Rappelons, même si les définitions ne sont pas toujours très éclairantes, que, selon la définition de la Charte de la Société pour l’évaluation, celle-ci « vise à produire des connaissances sur les actions publiques, notamment quant à leurs effets, dans le double but de permettre aux citoyens d’en apprécier la valeur et d’aider les décideurs à en améliorer la pertinence, l’efficacité, l’efficience, la cohérence et les impacts ». Cette définition large est nettement plus satisfaisante que la définition, plus fréquemment citée, qui figurait dans le vieux décret, aujourd’hui abrogé, du 18 novembre 1998, selon laquelle l’évaluation des politiques publiques a pour objet « d’apprécier l’efficacité d’une politique en comparant ses résultats aux objectifs assignés et aux moyens mis en œuvre », définition beaucoup trop proche du simple contrôle de gestion avec lequel, il est vrai, l’évaluation est couramment confondue.

Quel rôle du Parlement dans l’évaluation des politiques publiques ?

Depuis la révision constitutionnelle de 2008, l’évaluation des politiques publiques est confiée au Parlement assisté de la Cour des comptes (articles 24 et 47-2 de la Constitution). L’Assemblée nationale a alors créé en son sein le CEC (Comité d’évaluation et de contrôle) censé porter cette mission.
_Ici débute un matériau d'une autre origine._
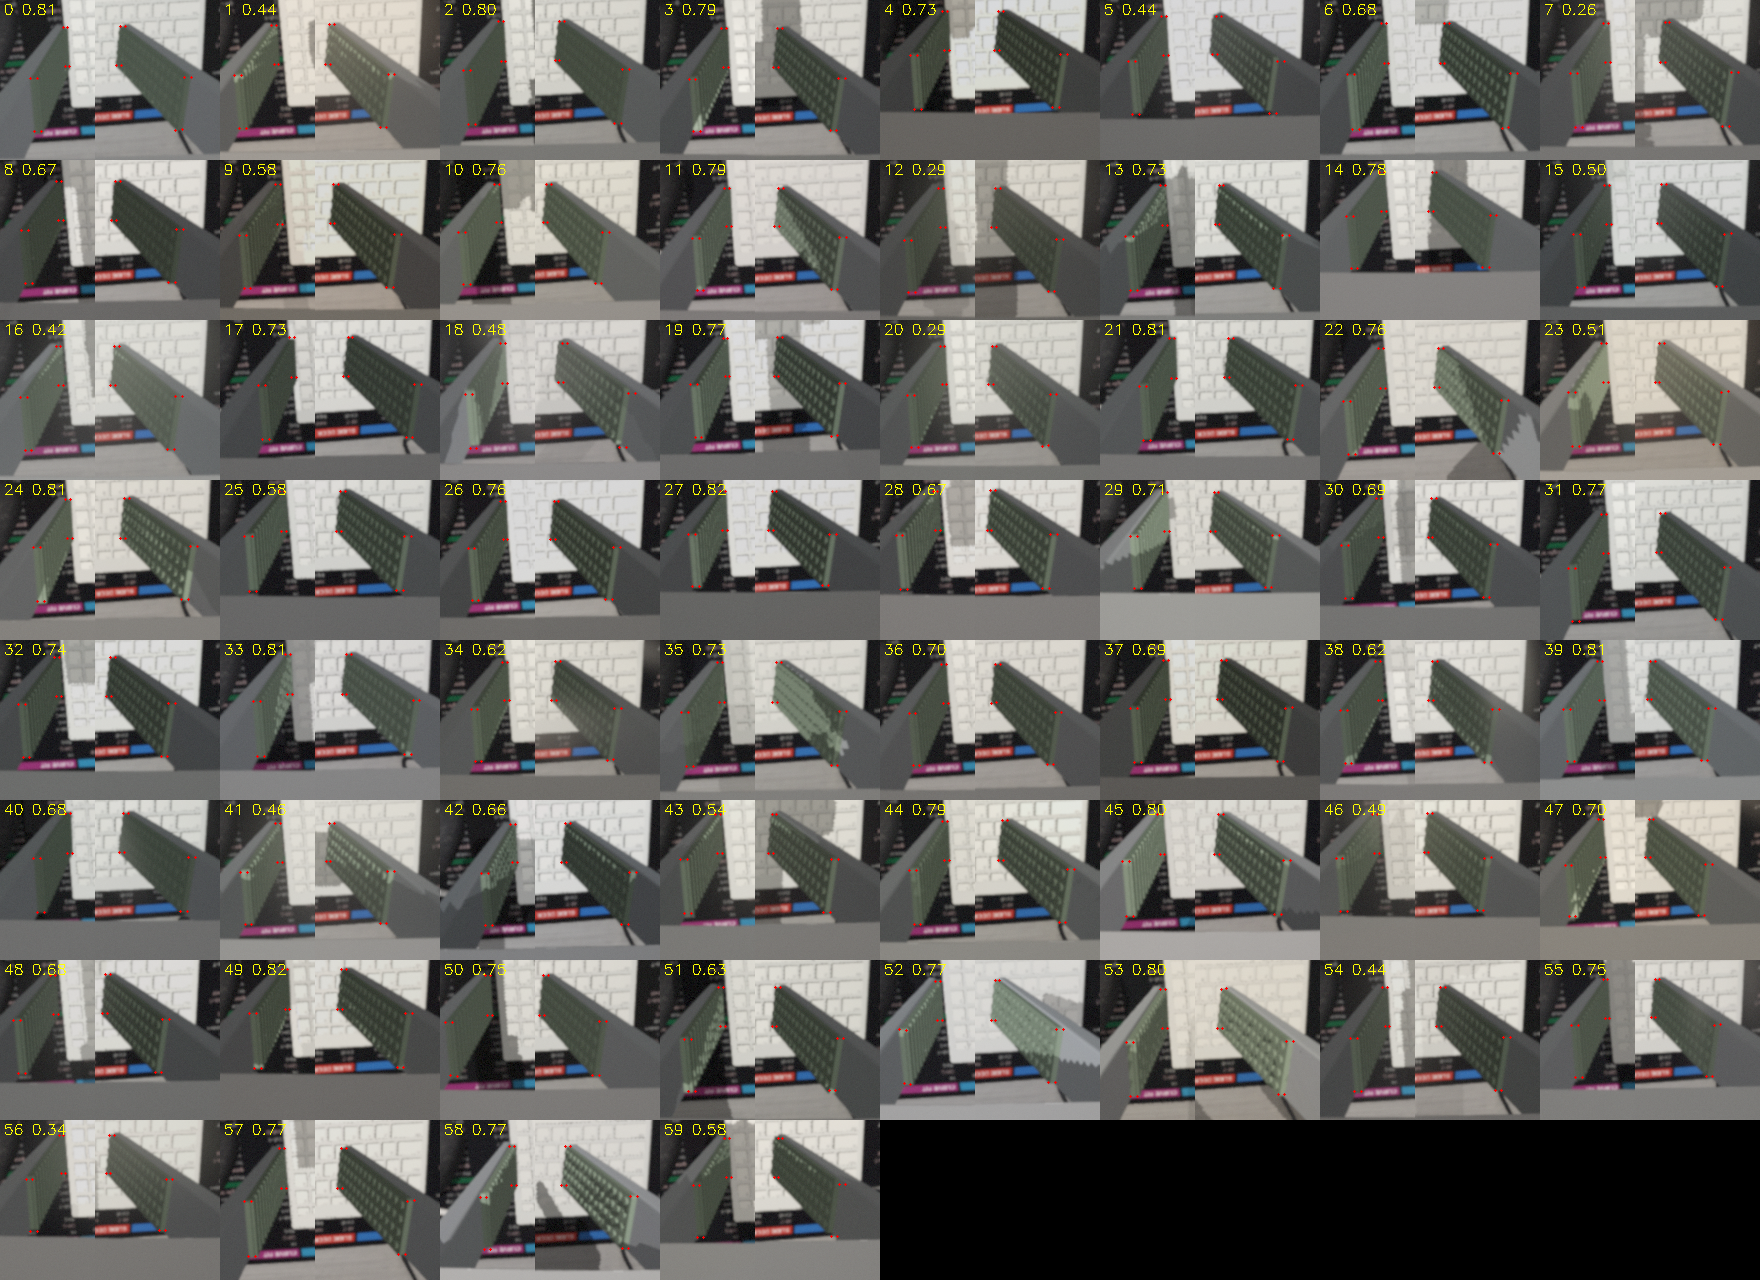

Certes, la mention du texte constitutionnel n’épuise pas le sujet puisque bien d’autres acteurs interviennent, organismes placés auprès du Premier ministre (France-Stratégie), Inspections générales et même directions d’administration centrale (telles la DEPP, direction de l’évaluation, de la prospective et de la performance au ministère de l’Education nationale, ou, pour les ministères sociaux, la DREES, direction de la recherche, des études, de l’évaluation et des statistiques). Il est loisible également de considérer que le Conseil d’Etat, en produisant annuellement un rapport public thématique, se comporte en évaluateur de l’action publique. De plus, le rôle de la Cour des comptes en ce domaine dépasse le simple appui au Parlement puisque la plupart de ses rapports sont publiés « proprio motu », sans commande du Parlement.  Pour autant, le Parlement est le seul en charge institutionnellement de cette mission, avec la Cour des comptes comme prestataire.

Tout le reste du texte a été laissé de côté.